Mixing it up with the Finks
Sisters Rayah and Rajah Fink are hard to miss in Dover Area High School.
"We're pretty big in the hallways," said Rajah, a junior.
Rajah and Rayah, a senior, are standouts on the girls' basketball team, which finished the regular season this year 15-7. The Eagles are now in postseason play.
Originally from Baltimore County, the sisters moved to Dover in 2006 and have not looked back. They said they wouldn't move back if they could.
Rayah could be seen as the shy, laid-back one, and Rajah, perhaps, as the loud and eccentric sister.
Rajah — who said, "I was kinda the husky kid" — remembers giving her older sister piggyback rides since she was 3.
With the 'fro, she also brings the presence of a giant, but a very honest one.
The sisters are only one grade apart and are very witty and, maybe, even a little awkward — not that there's anything wrong with that.
As Black History Month continues to be celebrated throughout the country, Rayah and Rajah are very aware of incidents of racism and intolerance that have made the news in York County over the years.
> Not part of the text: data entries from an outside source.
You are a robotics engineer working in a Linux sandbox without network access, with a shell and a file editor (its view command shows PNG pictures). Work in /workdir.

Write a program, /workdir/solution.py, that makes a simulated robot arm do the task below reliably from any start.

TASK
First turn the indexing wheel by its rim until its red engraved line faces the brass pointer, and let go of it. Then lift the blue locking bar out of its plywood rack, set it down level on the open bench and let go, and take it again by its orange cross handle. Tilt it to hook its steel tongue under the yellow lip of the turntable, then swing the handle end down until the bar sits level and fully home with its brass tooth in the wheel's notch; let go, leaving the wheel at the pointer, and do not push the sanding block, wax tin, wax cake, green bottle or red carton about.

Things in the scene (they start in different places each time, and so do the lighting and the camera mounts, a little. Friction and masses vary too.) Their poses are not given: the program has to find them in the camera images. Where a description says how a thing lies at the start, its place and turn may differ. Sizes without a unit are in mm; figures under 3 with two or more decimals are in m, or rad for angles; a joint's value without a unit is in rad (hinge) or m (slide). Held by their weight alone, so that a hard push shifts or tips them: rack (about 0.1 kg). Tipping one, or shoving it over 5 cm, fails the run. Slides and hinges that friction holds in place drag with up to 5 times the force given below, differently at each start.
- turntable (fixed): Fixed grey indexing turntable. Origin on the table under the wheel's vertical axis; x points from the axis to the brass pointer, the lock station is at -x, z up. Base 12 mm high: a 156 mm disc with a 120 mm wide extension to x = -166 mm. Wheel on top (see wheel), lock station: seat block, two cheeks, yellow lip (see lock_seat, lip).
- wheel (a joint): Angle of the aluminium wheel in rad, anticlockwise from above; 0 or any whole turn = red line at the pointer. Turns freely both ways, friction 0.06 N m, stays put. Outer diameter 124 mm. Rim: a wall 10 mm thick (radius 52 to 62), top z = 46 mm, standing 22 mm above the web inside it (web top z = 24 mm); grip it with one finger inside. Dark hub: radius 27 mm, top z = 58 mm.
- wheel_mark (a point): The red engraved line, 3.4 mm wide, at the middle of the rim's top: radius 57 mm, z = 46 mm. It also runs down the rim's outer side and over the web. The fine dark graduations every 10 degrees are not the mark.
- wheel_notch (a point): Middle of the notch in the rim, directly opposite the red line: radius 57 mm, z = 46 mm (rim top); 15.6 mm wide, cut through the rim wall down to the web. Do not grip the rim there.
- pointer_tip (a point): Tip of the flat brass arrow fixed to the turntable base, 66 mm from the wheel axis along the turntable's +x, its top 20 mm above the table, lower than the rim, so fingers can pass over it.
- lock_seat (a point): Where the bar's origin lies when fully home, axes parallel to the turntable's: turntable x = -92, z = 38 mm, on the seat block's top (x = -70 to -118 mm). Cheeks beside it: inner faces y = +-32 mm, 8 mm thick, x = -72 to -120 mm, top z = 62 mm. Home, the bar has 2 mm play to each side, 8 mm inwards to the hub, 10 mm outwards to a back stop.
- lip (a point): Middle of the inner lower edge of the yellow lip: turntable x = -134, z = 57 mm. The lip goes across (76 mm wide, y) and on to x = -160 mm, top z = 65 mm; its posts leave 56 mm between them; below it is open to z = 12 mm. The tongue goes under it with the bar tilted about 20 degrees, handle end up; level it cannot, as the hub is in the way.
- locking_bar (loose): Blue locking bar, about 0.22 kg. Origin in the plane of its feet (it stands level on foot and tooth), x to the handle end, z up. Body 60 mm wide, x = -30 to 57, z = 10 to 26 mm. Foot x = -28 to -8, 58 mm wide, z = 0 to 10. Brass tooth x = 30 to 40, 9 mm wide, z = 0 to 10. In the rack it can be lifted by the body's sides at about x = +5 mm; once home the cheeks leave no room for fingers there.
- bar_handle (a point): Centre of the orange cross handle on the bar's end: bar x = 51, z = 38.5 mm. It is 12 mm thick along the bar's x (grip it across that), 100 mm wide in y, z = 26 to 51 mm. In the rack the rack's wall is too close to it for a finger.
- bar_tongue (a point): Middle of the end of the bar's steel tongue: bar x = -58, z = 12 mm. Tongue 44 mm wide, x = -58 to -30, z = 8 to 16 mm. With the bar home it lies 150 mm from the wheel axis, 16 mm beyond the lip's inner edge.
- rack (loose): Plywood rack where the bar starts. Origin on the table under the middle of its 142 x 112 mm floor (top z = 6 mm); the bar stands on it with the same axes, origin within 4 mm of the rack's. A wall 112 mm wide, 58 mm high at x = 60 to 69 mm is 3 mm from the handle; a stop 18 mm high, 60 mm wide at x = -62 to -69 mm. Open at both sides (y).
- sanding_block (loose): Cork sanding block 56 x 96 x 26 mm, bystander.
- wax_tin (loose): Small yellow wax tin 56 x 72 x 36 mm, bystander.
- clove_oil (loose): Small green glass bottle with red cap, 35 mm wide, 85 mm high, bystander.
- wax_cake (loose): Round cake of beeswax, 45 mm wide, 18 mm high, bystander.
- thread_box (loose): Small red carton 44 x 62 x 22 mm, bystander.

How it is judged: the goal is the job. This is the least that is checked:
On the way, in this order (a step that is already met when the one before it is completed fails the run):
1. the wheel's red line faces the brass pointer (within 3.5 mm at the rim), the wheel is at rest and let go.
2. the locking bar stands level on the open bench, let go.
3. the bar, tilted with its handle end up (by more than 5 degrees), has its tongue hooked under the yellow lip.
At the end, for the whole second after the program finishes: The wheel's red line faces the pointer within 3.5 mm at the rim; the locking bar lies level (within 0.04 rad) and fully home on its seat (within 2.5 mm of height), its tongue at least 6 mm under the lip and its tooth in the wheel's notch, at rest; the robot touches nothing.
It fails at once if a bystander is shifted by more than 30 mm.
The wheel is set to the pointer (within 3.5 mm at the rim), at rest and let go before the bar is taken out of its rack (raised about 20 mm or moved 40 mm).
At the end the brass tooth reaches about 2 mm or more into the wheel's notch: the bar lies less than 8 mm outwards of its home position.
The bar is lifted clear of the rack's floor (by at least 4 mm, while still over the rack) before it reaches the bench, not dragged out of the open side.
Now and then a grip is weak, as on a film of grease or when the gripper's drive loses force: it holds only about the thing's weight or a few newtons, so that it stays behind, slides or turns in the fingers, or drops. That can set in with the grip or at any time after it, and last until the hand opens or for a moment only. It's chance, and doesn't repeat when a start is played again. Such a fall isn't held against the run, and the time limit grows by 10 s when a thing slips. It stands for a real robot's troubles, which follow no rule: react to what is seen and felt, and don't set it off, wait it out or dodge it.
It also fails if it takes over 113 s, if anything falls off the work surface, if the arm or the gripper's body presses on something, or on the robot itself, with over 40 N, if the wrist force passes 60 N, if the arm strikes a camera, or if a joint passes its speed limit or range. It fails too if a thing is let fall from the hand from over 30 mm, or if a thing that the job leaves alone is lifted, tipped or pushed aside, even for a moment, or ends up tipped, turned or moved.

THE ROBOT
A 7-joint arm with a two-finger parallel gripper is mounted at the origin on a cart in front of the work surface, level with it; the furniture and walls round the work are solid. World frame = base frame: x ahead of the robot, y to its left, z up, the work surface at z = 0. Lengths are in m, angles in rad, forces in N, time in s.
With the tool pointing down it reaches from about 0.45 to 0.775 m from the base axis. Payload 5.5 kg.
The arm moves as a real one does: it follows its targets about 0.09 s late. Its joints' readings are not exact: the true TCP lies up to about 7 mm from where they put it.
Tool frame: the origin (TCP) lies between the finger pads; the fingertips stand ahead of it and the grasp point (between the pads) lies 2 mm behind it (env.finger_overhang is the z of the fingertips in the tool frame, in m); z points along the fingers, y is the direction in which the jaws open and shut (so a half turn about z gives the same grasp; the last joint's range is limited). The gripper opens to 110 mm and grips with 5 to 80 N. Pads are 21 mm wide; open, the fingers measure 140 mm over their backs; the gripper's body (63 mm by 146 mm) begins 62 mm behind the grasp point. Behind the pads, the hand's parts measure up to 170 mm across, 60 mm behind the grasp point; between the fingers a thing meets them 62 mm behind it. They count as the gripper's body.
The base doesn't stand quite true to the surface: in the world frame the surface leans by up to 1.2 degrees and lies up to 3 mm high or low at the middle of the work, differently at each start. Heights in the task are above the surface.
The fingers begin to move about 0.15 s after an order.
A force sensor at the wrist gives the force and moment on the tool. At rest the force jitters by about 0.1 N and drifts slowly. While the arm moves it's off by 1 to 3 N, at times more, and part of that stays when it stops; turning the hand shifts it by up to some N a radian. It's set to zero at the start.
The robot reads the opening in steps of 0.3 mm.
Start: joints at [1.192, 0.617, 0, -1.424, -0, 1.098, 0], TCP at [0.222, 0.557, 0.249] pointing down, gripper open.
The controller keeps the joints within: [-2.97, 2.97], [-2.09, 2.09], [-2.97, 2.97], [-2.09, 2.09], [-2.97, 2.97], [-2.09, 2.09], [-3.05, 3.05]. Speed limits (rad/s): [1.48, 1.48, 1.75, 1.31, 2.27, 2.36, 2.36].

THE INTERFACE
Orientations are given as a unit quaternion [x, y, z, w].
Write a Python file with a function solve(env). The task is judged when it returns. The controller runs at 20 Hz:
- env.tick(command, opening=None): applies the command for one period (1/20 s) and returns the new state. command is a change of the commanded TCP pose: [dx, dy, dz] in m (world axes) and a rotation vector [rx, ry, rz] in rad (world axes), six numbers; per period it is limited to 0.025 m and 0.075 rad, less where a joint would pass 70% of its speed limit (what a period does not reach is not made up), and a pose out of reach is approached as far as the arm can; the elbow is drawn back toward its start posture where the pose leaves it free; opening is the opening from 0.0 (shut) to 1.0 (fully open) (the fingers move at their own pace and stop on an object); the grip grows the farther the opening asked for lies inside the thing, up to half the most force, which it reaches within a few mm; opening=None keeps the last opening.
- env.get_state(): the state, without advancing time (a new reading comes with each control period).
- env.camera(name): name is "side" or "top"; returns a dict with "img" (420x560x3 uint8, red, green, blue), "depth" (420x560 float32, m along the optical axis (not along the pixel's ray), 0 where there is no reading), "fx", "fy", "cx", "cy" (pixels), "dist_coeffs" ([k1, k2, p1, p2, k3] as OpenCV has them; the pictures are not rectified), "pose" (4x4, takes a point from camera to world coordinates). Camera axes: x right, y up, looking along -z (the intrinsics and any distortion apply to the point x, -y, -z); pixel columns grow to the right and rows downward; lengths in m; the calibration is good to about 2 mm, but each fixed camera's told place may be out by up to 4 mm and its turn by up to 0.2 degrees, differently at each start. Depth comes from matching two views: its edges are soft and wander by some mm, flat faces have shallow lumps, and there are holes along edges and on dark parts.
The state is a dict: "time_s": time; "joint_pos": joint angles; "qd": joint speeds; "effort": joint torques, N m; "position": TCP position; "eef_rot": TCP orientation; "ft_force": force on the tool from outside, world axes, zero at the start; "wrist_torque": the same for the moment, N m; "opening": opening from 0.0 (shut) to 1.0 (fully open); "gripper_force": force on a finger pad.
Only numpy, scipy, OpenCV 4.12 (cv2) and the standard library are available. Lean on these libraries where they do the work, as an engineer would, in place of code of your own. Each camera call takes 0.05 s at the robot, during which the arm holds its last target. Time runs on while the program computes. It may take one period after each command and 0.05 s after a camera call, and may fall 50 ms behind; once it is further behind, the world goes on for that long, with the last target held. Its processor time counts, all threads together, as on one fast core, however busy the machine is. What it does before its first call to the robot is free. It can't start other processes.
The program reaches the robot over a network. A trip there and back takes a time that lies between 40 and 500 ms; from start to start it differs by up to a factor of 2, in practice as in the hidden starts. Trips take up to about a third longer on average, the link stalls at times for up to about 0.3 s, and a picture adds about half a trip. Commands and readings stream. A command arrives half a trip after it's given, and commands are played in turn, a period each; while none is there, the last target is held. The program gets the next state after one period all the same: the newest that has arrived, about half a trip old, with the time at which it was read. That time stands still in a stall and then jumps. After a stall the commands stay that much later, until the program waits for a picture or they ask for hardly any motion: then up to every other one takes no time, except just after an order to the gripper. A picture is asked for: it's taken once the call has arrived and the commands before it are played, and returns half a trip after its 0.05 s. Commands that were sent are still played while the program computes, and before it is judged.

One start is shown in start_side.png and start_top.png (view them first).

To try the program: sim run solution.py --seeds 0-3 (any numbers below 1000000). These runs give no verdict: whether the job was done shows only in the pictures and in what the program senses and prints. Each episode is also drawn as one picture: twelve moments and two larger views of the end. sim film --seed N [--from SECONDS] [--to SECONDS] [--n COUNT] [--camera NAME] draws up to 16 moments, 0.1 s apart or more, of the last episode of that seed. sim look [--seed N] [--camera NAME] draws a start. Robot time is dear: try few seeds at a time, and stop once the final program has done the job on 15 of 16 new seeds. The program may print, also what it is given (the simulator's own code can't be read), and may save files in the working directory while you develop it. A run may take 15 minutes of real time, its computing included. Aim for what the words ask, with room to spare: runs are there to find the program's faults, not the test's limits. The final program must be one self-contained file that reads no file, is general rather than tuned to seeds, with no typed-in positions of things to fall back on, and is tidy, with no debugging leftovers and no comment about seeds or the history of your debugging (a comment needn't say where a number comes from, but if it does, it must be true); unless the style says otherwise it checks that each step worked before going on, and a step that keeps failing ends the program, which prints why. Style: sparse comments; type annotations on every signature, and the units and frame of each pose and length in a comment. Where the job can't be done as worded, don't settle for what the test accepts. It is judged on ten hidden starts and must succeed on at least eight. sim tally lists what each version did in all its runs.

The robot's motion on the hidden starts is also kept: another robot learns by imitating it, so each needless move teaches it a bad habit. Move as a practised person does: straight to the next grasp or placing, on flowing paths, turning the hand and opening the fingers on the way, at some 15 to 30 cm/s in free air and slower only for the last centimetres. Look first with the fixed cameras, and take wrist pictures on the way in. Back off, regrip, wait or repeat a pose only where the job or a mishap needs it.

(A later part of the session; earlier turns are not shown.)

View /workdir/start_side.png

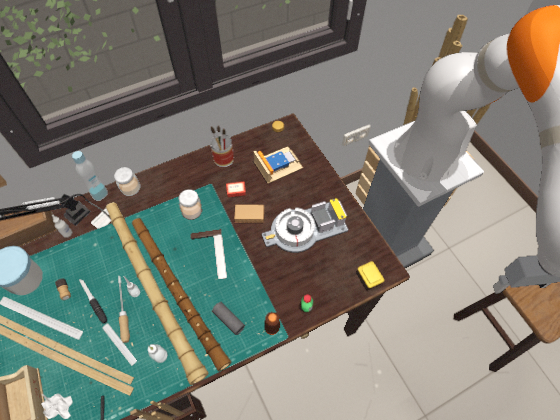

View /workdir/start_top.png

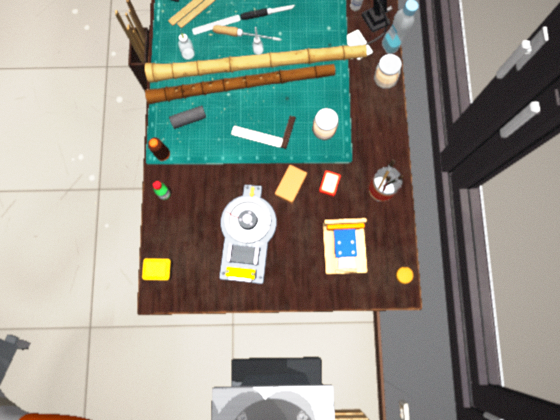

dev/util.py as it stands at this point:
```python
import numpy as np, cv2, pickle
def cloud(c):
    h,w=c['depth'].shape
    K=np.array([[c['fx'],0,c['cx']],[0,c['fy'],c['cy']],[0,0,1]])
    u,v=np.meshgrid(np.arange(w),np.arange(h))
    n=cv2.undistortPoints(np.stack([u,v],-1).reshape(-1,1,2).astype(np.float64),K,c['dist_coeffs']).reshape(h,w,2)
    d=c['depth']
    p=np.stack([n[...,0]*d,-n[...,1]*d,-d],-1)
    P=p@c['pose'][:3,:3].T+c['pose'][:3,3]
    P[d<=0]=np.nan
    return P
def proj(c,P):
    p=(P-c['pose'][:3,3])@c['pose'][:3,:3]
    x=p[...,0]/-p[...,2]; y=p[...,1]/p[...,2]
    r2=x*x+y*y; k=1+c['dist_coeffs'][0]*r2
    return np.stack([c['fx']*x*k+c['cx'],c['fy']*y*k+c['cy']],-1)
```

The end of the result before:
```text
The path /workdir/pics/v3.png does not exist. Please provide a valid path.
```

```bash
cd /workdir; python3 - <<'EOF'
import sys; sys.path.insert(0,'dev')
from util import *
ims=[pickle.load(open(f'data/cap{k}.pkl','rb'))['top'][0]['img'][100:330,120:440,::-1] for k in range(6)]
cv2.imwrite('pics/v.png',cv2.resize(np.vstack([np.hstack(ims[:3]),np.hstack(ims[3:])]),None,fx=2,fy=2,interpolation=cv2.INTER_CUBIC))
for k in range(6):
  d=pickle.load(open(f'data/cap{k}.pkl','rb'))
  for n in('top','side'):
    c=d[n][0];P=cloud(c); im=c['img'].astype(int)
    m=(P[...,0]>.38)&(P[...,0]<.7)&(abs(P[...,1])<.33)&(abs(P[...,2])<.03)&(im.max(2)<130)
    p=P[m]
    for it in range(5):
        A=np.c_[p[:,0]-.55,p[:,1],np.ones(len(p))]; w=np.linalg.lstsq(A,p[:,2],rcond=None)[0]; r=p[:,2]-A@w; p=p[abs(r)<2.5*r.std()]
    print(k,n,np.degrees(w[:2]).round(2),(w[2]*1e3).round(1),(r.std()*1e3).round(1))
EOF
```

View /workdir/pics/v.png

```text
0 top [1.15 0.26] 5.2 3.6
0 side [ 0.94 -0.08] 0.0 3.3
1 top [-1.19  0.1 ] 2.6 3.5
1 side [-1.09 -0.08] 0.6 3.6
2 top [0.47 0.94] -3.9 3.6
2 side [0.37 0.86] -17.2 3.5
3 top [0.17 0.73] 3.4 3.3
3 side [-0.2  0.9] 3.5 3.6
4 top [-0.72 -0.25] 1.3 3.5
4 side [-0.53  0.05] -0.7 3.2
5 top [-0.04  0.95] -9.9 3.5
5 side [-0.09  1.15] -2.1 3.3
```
But they don't let that change who they are.
The sisters, who are biracial, have made friends and are comfortable in Dover. Yes, people have shouted slurs at them, but they said they assume those people just didn't understand their background or who they were. The Fink sisters' mother is of African-American decent, and their father is Caucasian.
Their mother loves to challenge them during Black History Month by having them watch documentaries on their heritage.
Rayah, who was most recently inspired by a documentary about former President Barack Obama, said the film taught her to appreciate what she has.
Growing up in Dover, Rayah also sees it as "different," and it still bothers her sometimes because people expect the girls to be a certain way or talk a certain way.
They often get the question, "Why do you talk so proper?" — as if all African-Americans are poor or grew up in a ghetto. Stereotypes might be typical, but the Fink sisters are unique and say they have always known everything to be mixed.
On the court, Rayah and Rajah, who each stand 5 feet, 10 inches, can be seen either slashing to the hoop or draining a 3-pointer.
Rayah, who used to be a point guard, said an injury helped her become a better shooter. Before tearing her ACL, she said with a giggle, "I could never shoot."
When asked who is the best point guard, Rayah pointed to her sister, "because she has more power on the court."
The sisters are each other's biggest boosters, and their family — including older brother Najah, a former Dover hoops star — also provides much support.
Rayah is undecided about the future after she graduates this year, but baby sister Rajah would love to play at Indiana State University, where her favorite player, Larry Bird, once ran the court.